FounderFiles·N°003·Philosophy · Effective Altruism · AI Governance
1987 —
Subject·William MacAskill·Moral philosopher · Co-founder, Centre for Effective Altruism
Will MacAskill.
He built the institutional infrastructure that turned a small philosophical argument into one of the most influential movements in AI governance and longtermist thought.
MacAskill didn’t just argue that future people matter. He built the organizations, the career pipeline, and the cultural grammar that made that argument operationally powerful inside AI labs and governments.
Future people are not optional
MacAskill’s core contribution was never just the philosophical claim that future generations matter. Plenty of philosophers had said versions of that before. His move was to treat it as an **operational** problem: if future people have moral weight, then the highest-leverage thing a talented person can do is steer the trajectory of civilization at its most important moments.
This framing turned effective altruism from a donation philosophy into a **career and institution-building project**. It created a pipeline that funneled high-agency people into AI safety, biosecurity, and governance roles. Whether that pipeline was net positive is still being debated. What is not debatable is that MacAskill built one of the most effective talent funnels in the history of the AI alignment movement.
“The most important century is the one in which we develop advanced AI. We are living in it.”
Building the movement, not just the idea
In 2011, MacAskill co-founded the Centre for Effective Altruism with Toby Ord. Over the next decade, CEA became the central nervous system of the effective altruism movement: it ran 80,000 Hours, Giving What We Can, the EA Forum, and multiple global conferences. It professionalized what had been a loose network of philosophers and rationalists.
This institutional layer mattered enormously for AI. It created a shared language, a set of prestige signals, and a career track that made working on AI safety legible and high-status inside certain circles. Many of the people who later joined OpenAI, Anthropic, and various AI governance organizations passed through CEA or its adjacent institutions.
The bet on the most important century
MacAskill’s 2022 book *What We Owe the Future* crystallized “strong longtermism” — the view that the primary moral priority of our time is to positively influence the long-run future. The book explicitly frames advanced AI as one of the most important developments in human history, and therefore one of the highest-stakes areas for careful action.

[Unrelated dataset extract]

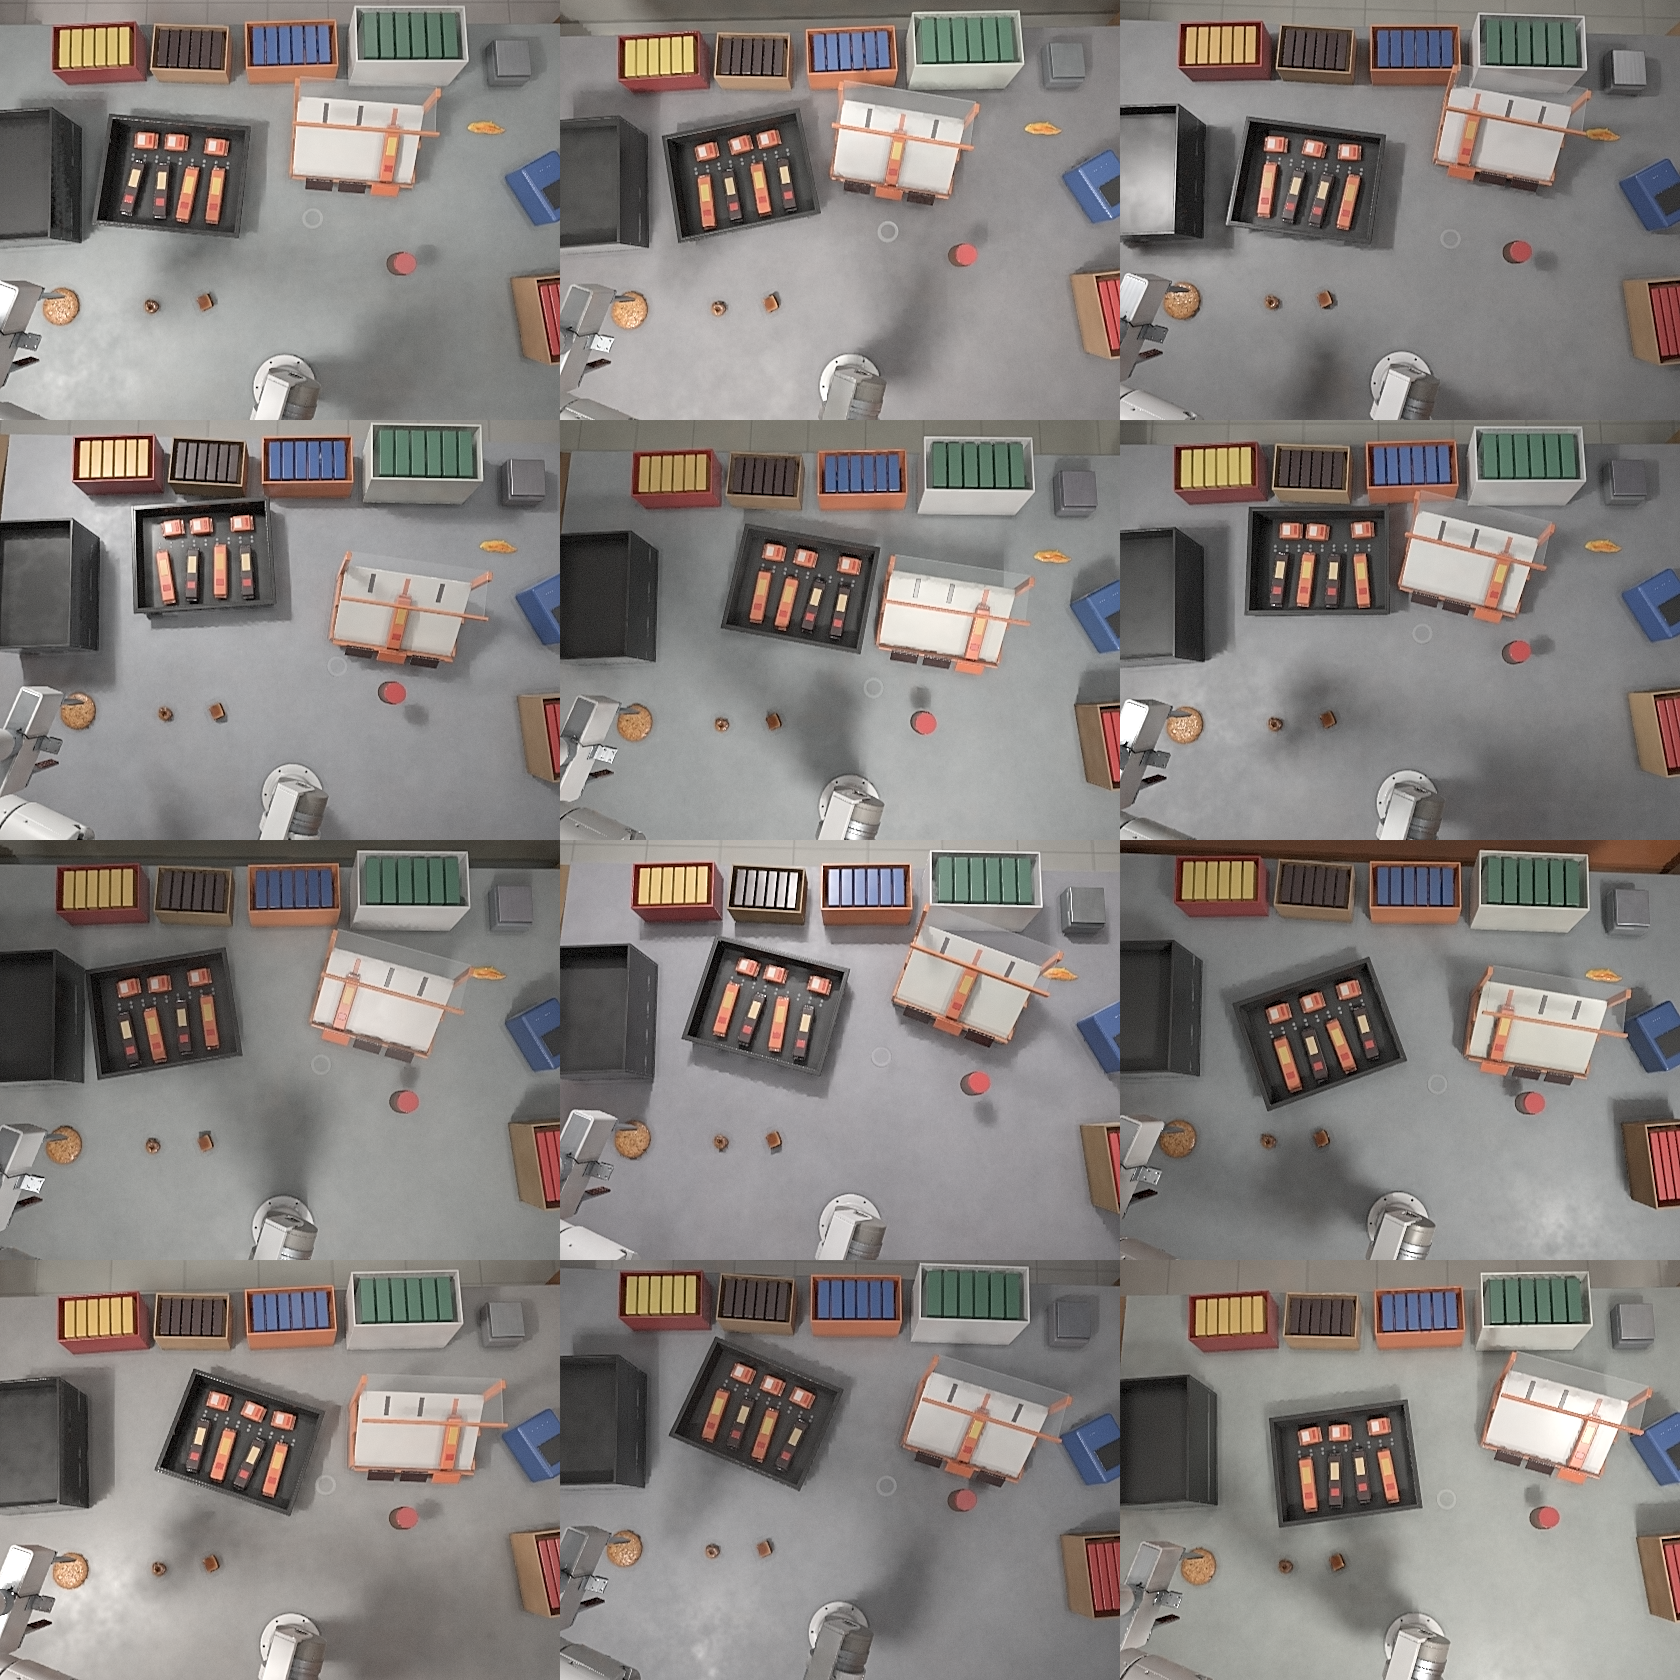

This framing had real effects inside AI labs. It gave intellectual cover and moral urgency to people working on alignment and governance. It also created tension: once you accept that the long-term future may be decided in the next few decades by AI, the pressure to move fast (or to slow down) becomes extremely high. MacAskill’s own position has been relatively cautious compared to accelerationist voices, but the intellectual architecture he helped build is now being used by people on multiple sides of the debate.
“We are living in the most important century in human history. What we do now may affect the entire future of consciousness.”
Inside the room, then outside it
In 2023, MacAskill joined the OpenAI board briefly during the dramatic governance crisis. His presence on that board was symbolic of how far the effective altruism movement had penetrated into frontier AI labs. The experiment did not last long.
Since then, MacAskill has largely stepped back from formal leadership roles inside EA organizations while continuing to write and think. The movement he helped build is now bigger than any single person — and is also fracturing along familiar lines around AI strategy, speed, and power.
- 1987Born in Glasgow, Scotland.
- 2009Graduates from University of Edinburgh with degree in philosophy.
- 2011Co-founds Centre for Effective Altruism (CEA) with Toby Ord.
- 2012GWWC (Giving What We Can) launches publicly.
- 2015Publishes Doing Good Better — popularizes effective altruism.
- 2016–17Becomes prominent voice in AI safety and longtermism.
- 2022Publishes What We Owe the Future — major statement of strong longtermism.
- 2023Steps back from day-to-day leadership at CEA.
- 2024–25Continues writing and research on AI governance and moral uncertainty.
- 2015Doing Good BetterGuardian Books →
- 2017Effective Altruism: IntroductionEssays in Philosophy
- 2022What We Owe the FutureBasic Books →
- 2022The Case for Strong LongtermismGlobal Priorities Institute working paper
Born 1987 in Glasgow, Scotland. Education University of Edinburgh; DPhil in Philosophy, University of Oxford.
Key organizations. Centre for Effective Altruism (co-founder); 80,000 Hours; Giving What We Can; Global Priorities Institute.
Notable roles. Brief member of the OpenAI Board (2023). Author of *Doing Good Better* (2015) and *What We Owe the Future* (2022).
Legacy. Built much of the institutional and cultural infrastructure that made effective altruism and longtermism legible and influential inside AI labs and policy circles.